In 1978 in his home studio in Notting Hill, Fisher started an intense two-year burst of activity with four iconoclastic solo projects, all released on the new indie label Cherry Red Records. 1979's Hybrid Kids – A Collection of Classic Mutants featured art-punk arrangements of hit songs, posing as a dozen indie bands, who were in fact, all Fisher, playing keys, bass, guitar and singing. A sequel, a Christmas album called Claws, came out in 1980. Fisher's first foray into ambient music came out the same year, the sublime Slow Music in which he looped and processed a performance by Lol Coxhill.

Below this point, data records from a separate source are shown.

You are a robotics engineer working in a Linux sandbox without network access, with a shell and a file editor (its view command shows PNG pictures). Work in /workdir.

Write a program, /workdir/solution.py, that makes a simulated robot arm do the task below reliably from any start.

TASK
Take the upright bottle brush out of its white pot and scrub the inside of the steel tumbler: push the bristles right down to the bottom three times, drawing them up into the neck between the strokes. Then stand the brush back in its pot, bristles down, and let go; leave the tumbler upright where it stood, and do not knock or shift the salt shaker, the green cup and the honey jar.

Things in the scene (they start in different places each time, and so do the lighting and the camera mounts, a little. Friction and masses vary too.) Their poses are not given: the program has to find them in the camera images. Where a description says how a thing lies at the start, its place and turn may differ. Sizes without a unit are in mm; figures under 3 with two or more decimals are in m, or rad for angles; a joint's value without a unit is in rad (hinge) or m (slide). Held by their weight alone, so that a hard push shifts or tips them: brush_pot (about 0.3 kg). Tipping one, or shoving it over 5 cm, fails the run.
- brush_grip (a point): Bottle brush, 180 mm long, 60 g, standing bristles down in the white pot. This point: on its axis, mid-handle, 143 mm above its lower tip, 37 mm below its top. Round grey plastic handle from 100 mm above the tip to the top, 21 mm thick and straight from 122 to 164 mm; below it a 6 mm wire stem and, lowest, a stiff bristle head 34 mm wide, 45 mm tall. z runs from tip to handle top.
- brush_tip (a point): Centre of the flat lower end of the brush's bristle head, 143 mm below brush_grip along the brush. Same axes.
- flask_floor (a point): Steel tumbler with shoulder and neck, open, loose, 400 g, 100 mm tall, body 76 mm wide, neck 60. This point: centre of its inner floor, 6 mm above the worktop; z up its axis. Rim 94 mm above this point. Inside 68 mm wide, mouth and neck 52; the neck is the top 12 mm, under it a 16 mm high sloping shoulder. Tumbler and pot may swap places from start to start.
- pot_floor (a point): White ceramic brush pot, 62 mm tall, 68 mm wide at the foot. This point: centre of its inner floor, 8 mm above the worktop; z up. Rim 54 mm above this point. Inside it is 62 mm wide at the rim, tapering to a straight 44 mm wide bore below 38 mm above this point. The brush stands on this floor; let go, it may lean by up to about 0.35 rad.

Also in 1980, Fisher conceived and produced Miniatures – a sequence of fifty-one tiny masterpieces album (51 one-minute tracks by Robert Fripp, Gavin Bryars, Michael Nyman, the Pretenders, XTC, Penguin Cafe Orchestra, Robert Wyatt, Ivor Cutler, the Damned, etc.) A sequel was released in 2000. Miniatures 2020 – a 40th anniversary tribute album produced by other artists – was released in 2021.

=== Touring with Queen and move to Japan: 1982–present ===
Burnt out after his two-year burst of solo recordings, Fisher took a few years break and travelled around Europe and Asia. After coming back to music, he played with Queen on their 1982 tour of Europe, the first time they added an extra musician to their live shows. Freddie Mercury can be seen humorously introducing him to the audience before the band's performance of "Crazy Little Thing Called Love", on the band's Queen on Fire – Live at the Bowl album.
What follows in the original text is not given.